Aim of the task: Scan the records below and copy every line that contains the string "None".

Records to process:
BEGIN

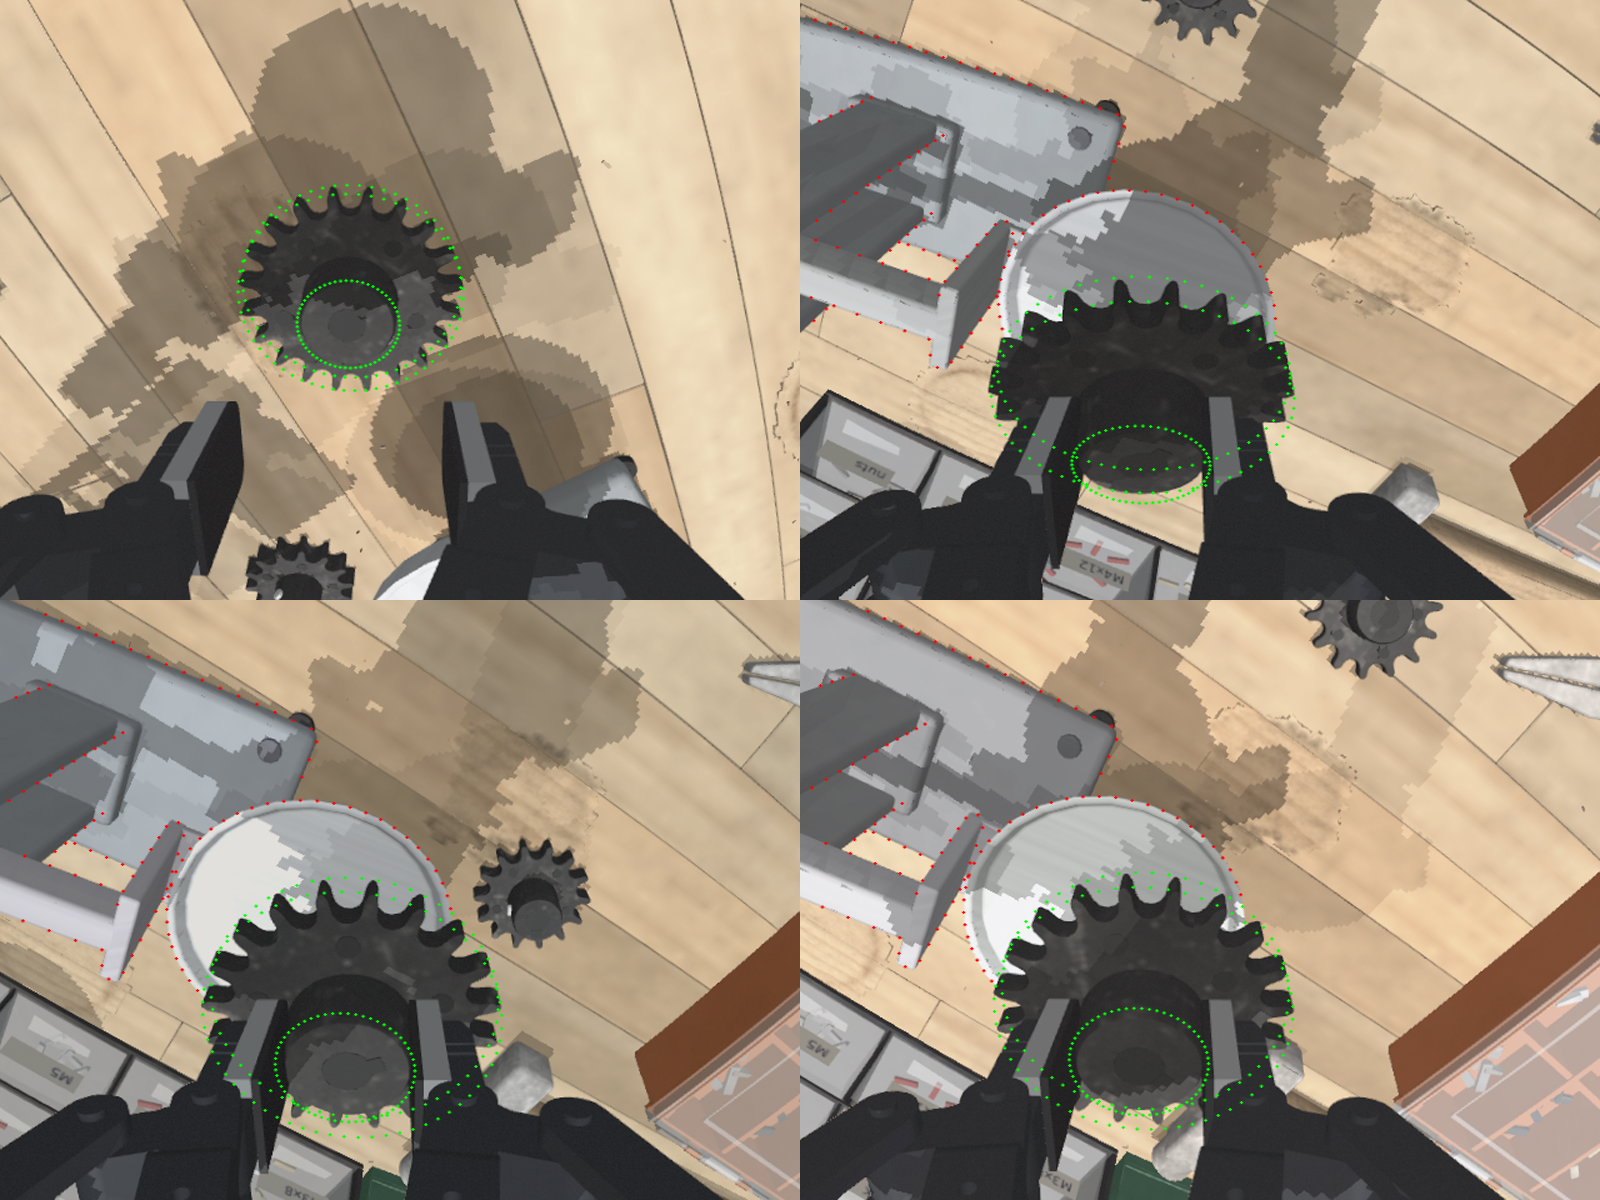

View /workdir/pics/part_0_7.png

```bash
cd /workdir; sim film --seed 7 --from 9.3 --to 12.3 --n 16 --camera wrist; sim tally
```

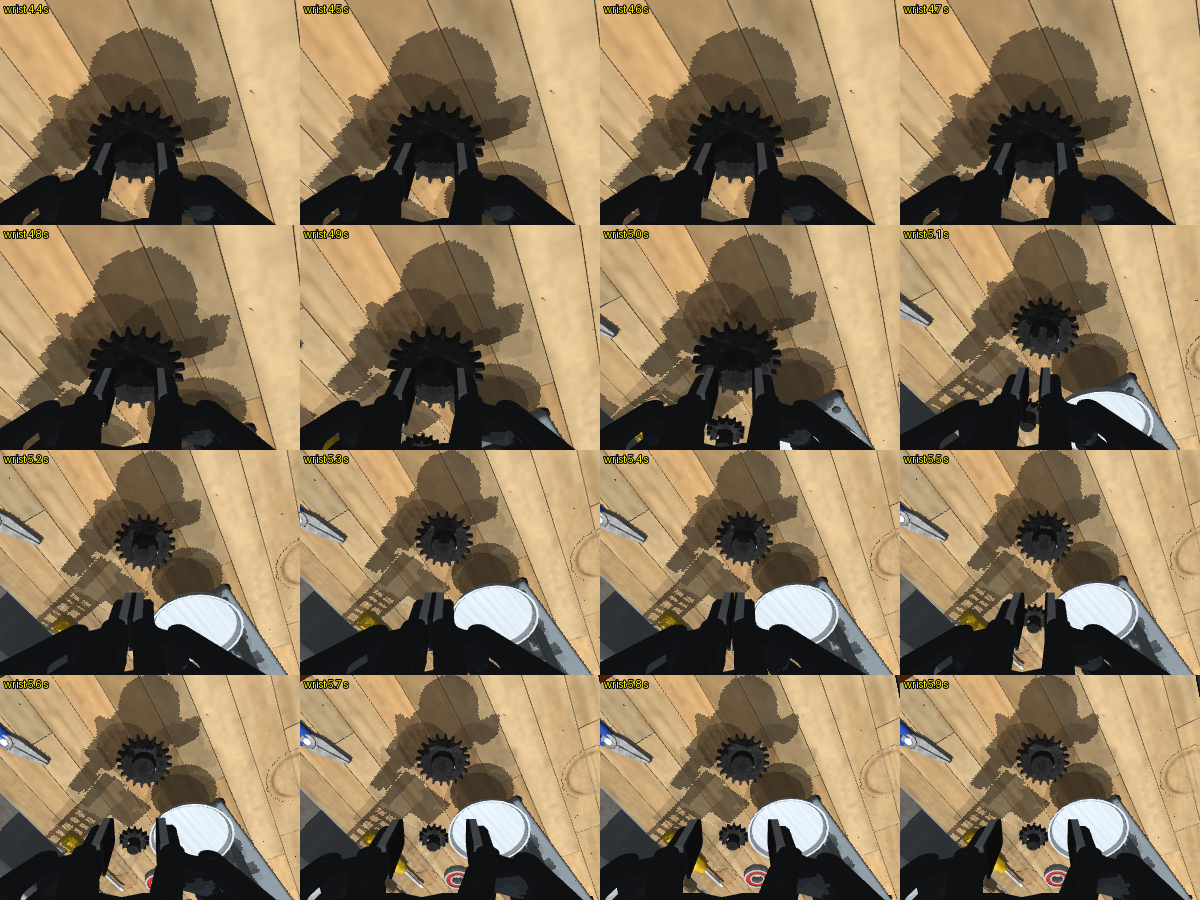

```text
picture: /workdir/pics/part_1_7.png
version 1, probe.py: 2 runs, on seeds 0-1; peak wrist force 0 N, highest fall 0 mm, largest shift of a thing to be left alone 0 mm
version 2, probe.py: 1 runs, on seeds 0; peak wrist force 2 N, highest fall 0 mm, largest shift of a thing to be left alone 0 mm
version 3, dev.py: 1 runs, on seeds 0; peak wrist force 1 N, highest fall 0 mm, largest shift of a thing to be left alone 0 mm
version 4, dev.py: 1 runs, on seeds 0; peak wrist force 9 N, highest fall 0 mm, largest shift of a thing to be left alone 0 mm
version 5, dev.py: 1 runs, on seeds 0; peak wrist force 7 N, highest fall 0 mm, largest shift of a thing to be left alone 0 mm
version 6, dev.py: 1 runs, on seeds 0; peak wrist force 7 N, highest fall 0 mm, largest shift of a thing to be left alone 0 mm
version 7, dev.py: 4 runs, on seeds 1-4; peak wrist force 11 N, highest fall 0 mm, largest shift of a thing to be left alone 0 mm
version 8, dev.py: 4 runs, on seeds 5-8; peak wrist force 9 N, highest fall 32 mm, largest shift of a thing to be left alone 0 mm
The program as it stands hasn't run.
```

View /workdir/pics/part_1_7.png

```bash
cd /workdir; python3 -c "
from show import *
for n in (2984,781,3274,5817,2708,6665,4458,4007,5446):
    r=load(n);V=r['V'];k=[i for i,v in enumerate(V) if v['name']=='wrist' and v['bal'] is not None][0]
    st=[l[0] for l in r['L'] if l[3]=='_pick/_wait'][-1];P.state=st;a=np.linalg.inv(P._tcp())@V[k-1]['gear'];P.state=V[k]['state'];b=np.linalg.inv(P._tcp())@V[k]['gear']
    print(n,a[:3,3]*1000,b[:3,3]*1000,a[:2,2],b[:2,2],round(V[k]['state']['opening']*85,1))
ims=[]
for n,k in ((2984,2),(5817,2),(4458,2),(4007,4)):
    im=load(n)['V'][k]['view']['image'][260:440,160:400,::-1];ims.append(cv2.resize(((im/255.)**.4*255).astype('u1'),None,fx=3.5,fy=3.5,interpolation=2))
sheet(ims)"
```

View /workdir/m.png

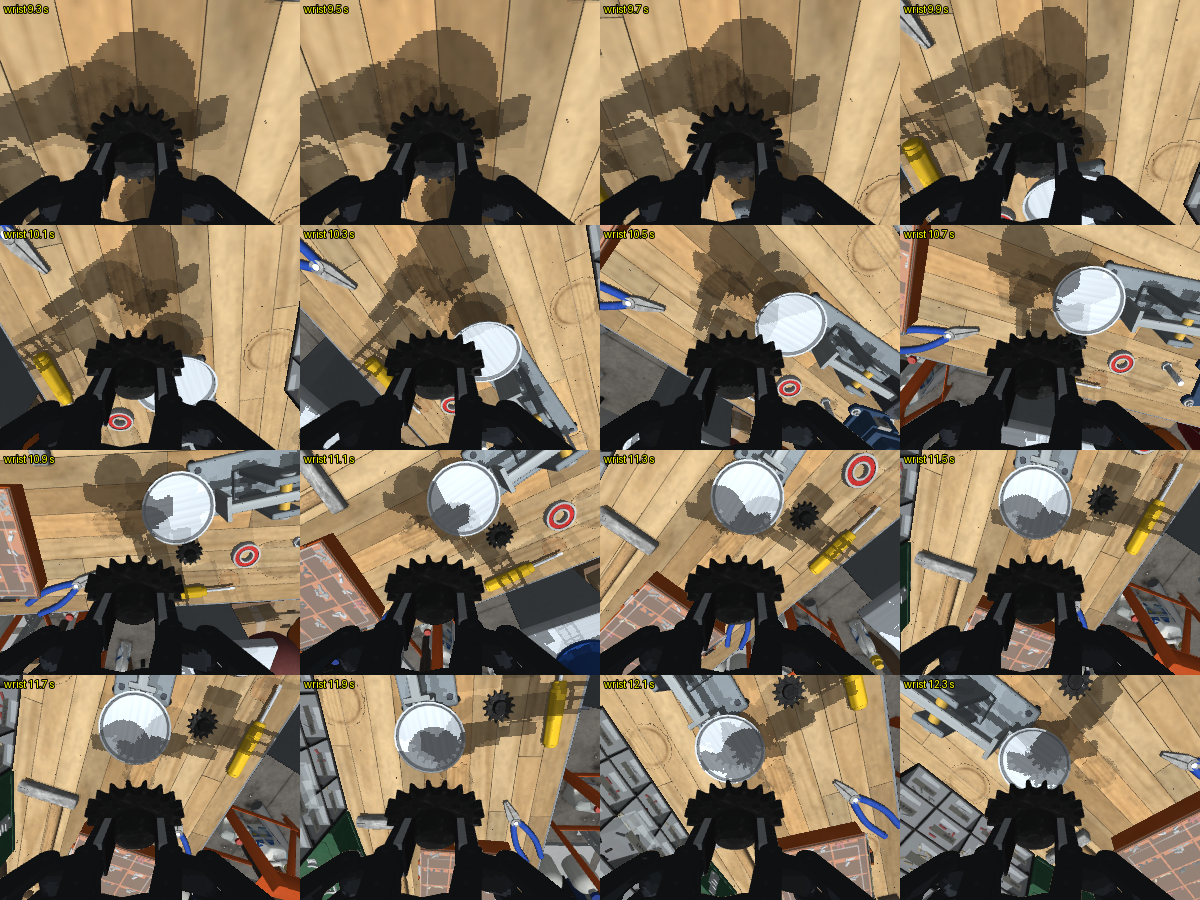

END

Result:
    r=load(n);V=r['V'];k=[i for i,v in enumerate(V) if v['name']=='wrist' and v['bal'] is not None][0]
    im=load(n)['V'][k]['view']['image'][260:440,160:400,::-1];ims.append(cv2.resize(((im/255.)**.4*255).astype('u1'),None,fx=3.5,fy=3.5,interpolation=2))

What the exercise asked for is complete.